L’heure, c’est l’heure

Examinons au contraire d’un œil scientifiques les mœurs des campeurs d’hier ou d’aujourd’hui. Une entente miraculeuse règne entre leurs cohortes ; leur organisation humaine atteint presque à la perfection de la ruche ou de la fourmilière ; pour un peu, ils rendraient manifeste la supériorité de l’homme sur l’animal. Voyez-les en plein milieu d’un rêve que, vu leur âge, je soupçonne érotique : un coup de corne, les voici debout, la libido en berne. Regardez-les à la fin du repas : un coup de trompe, et les voici rassasiés ; le cul-de-patte un peu tardif aura peut-être raté un rab de pommes, c’est bien fait pour la sienne. Examinez-les sur leur terrain de football et d’escalade en même temps (deux sports en un, c’est tout bénef) : que de fois le goal-qui-perd est sauvé par le gong : le coup de cor a immobilisé la balle à vingt centimètres de la ligne fatale. Enfin, malchance pour le bon Dieu, un coup de gudu coupe le “ pour les siècles des siècles ”, et nul n’ose prononcer le “ Amen ! ” attendu par le Ciel.

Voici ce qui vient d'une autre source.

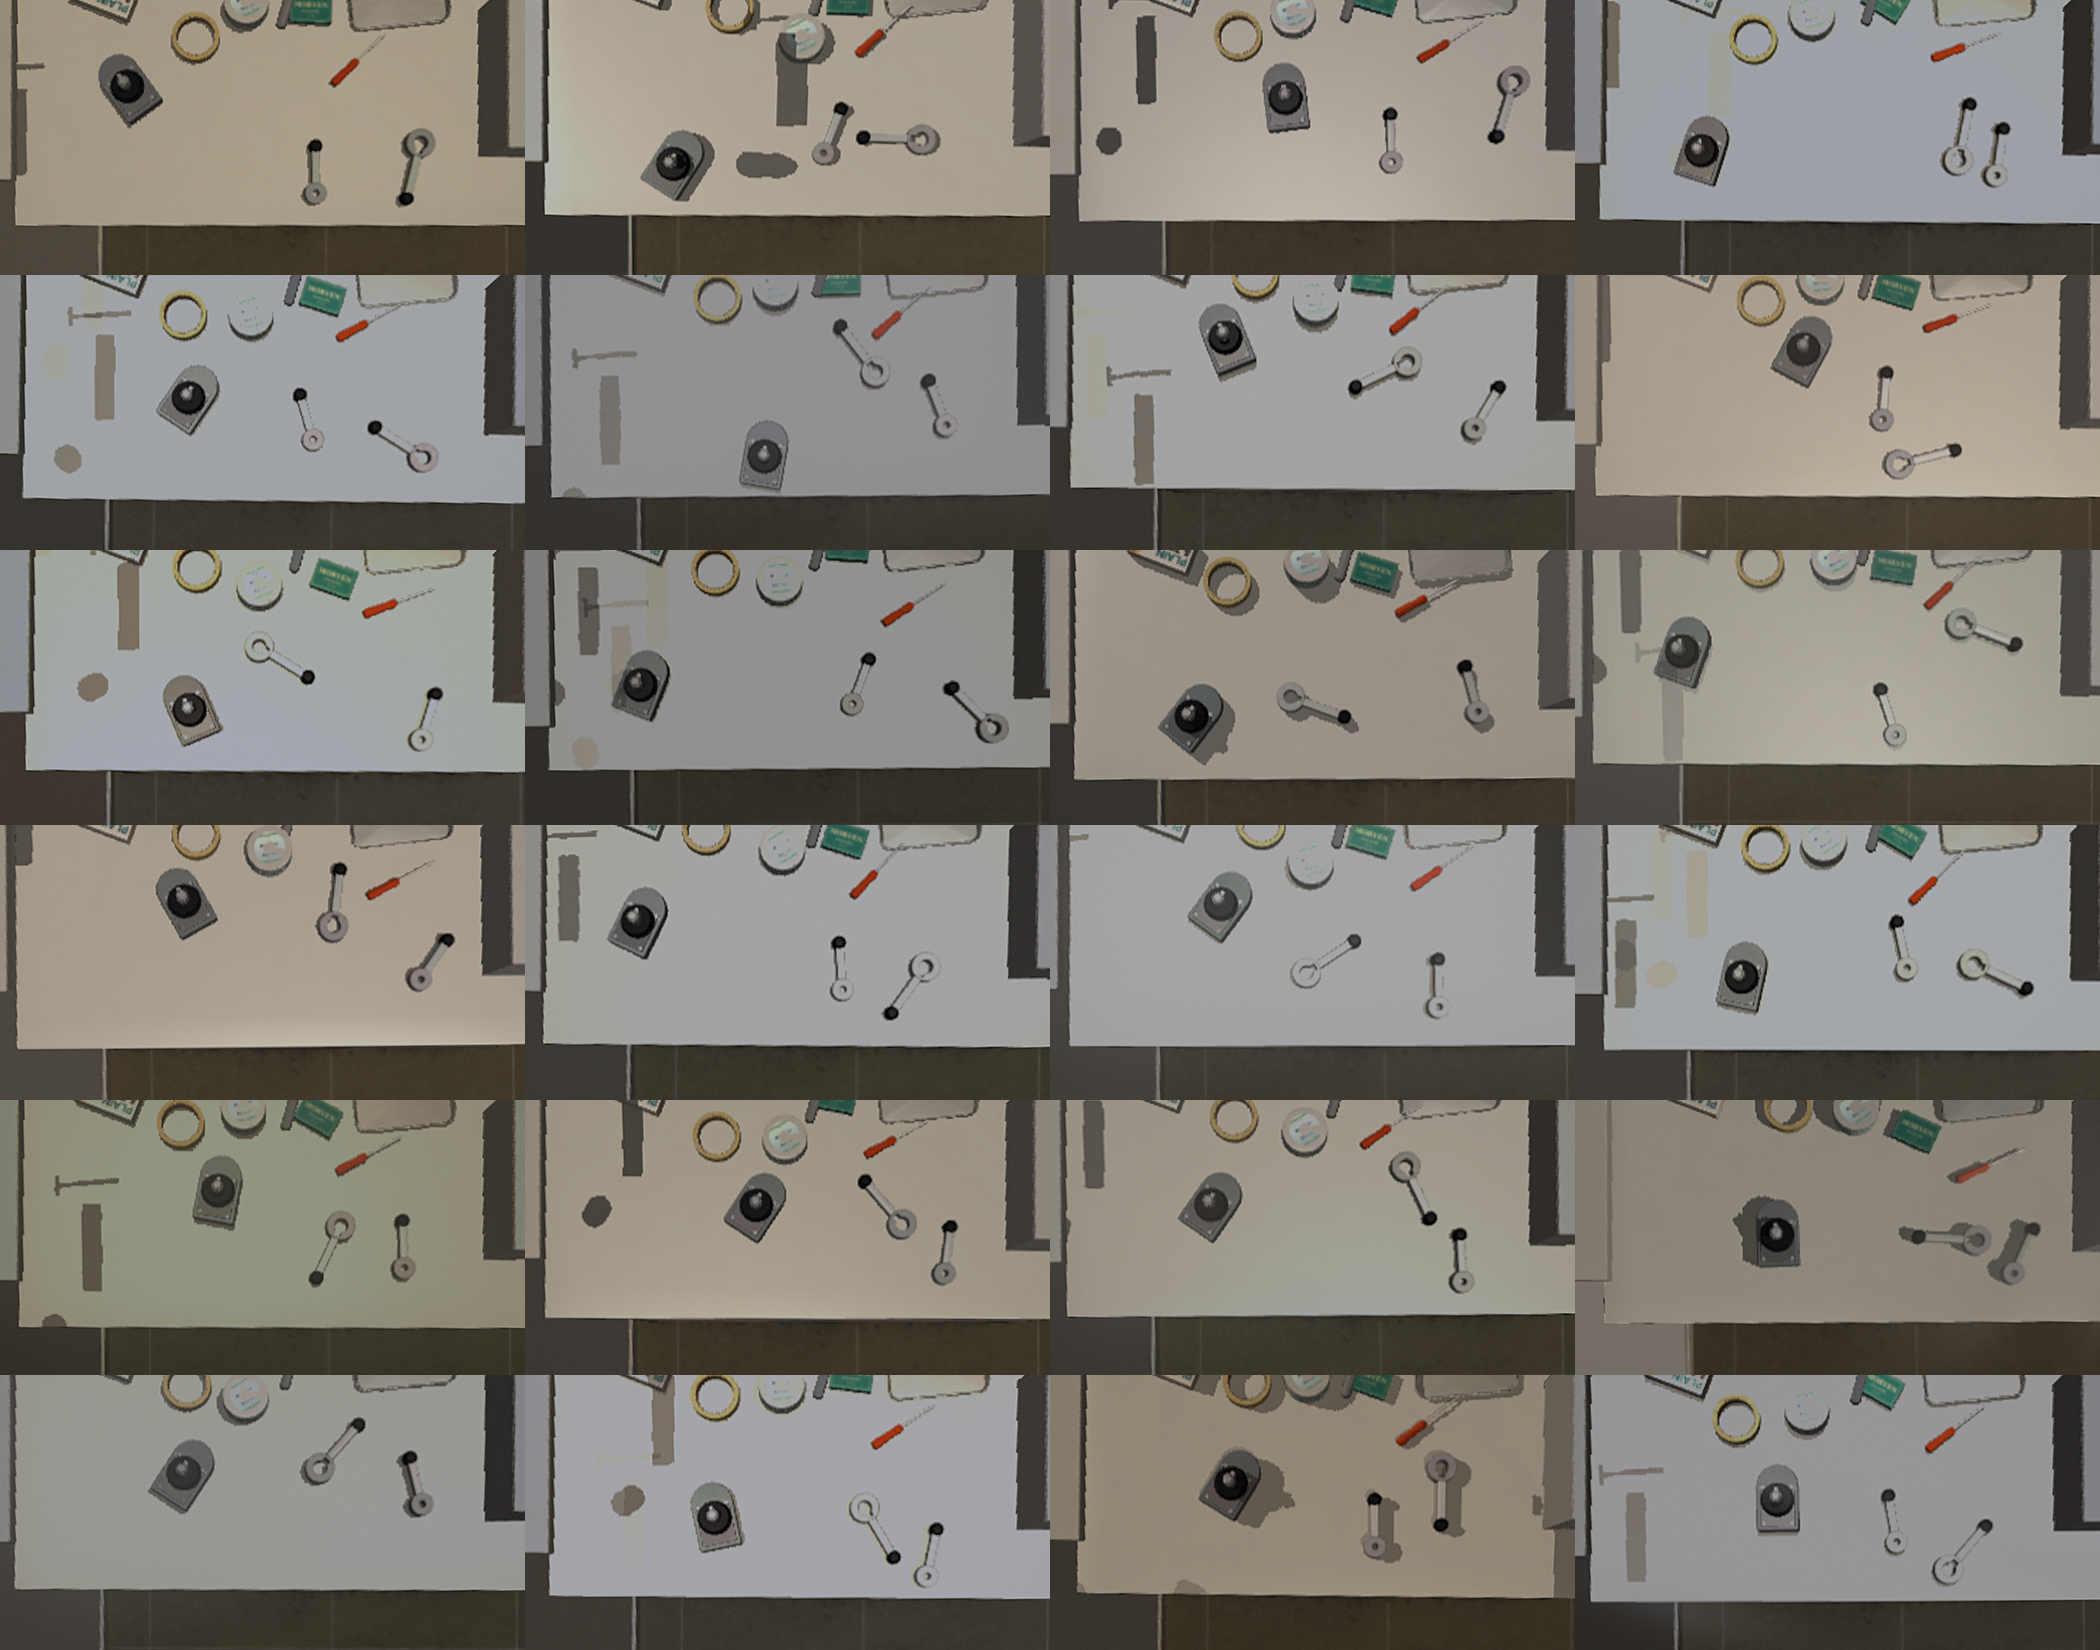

C’est que la gudu est l’instrument même de l’autorité. Le chef n’a nul besoin de fouet, d’épée ou de licteurs. Non, sa trompe lui suffit, et le chef gudule aussi naturellement que la chouette chouette [3] et que le hibou hideux hululent : à ces derniers la nuit, au premier l’empire du jour. Son autorité miraculeuse, au chef, tient à une espèce de corne en corne, un cône un peu vrillé que le cornard a dérobé à un mouton ou à une vache — je n’ai jamais été dans le secret des chefs. J’en ai connu un qui avait tenté de remplacé la gudu par un vrai cor de laiton, mais ce fut un échec : j’ai beau aimer le son du cor le soir au fond des bois [4], je suis obligé de reconnaître que c’est un instrument trop compliqué à jouer ou à entendre. Il arrive à produire trois notes différentes, et trois notes, c’est deux de trop dans une collectivité quasi paramilitaire !

 

Sainte Gudu

Je ne connais pas assez la vie de sainte Gudule, chère aux Bruxellois, pour établir un rapprochement entre notre instrument d’anti-musique et la sainte au nom gondolant. Chi lo sa ? Mon petit doigt, que je tiens pourtant réglementairement sur la couture de mon pantalon, m’a dit que le terme du gudu venait du mouvement scout, et que ce mot était déjà employé dans les premiers camps d’été de la MDL : une telle ancienneté lui promet d’entrer sans peine dans le troisième millénaire. Quant à la chose, la Bible l’annonçait, puisqu’on lit en Exode XIX, 13 : Quand la trompette sonnera, ils s'avanceront près de la montagne et trois versets plus loin : le son de la trompette retentit fortement ; et tout le peuple qui était dans le camp fut saisi d'épouvante. Or, tandis que la trompette retentit, Moïse parle à Dieu. Qui sait si, au camp, tandis que le chef sonnait de la gudu, l’aumônier n’était pas branché sur la divine Trinité ? Ou encore, la sonnerie de la trompette n’est-elle pas, semblable à un exercice de pompiers en prévision d’une grande catastrophe, une répétition pour nous préparer à la sonnerie annoncée par l’Apocalypse, et chantée par la liturgie : Tuba mirum spargens sonum… Désormais, s’il m’arrive d’entendre retentir la gudu, ce ne sera pas sans un frisson sacré. Mais la nostalgie n’y sera pas pour rien.

 

Bernard Berthier, alias Castor, moniteur de 1970 à 1977

 


[1]     Cf. Baudelaire, Les Phares.

[2]     Cf.  Du Bellay, Les Regrets, Sonnet  IX.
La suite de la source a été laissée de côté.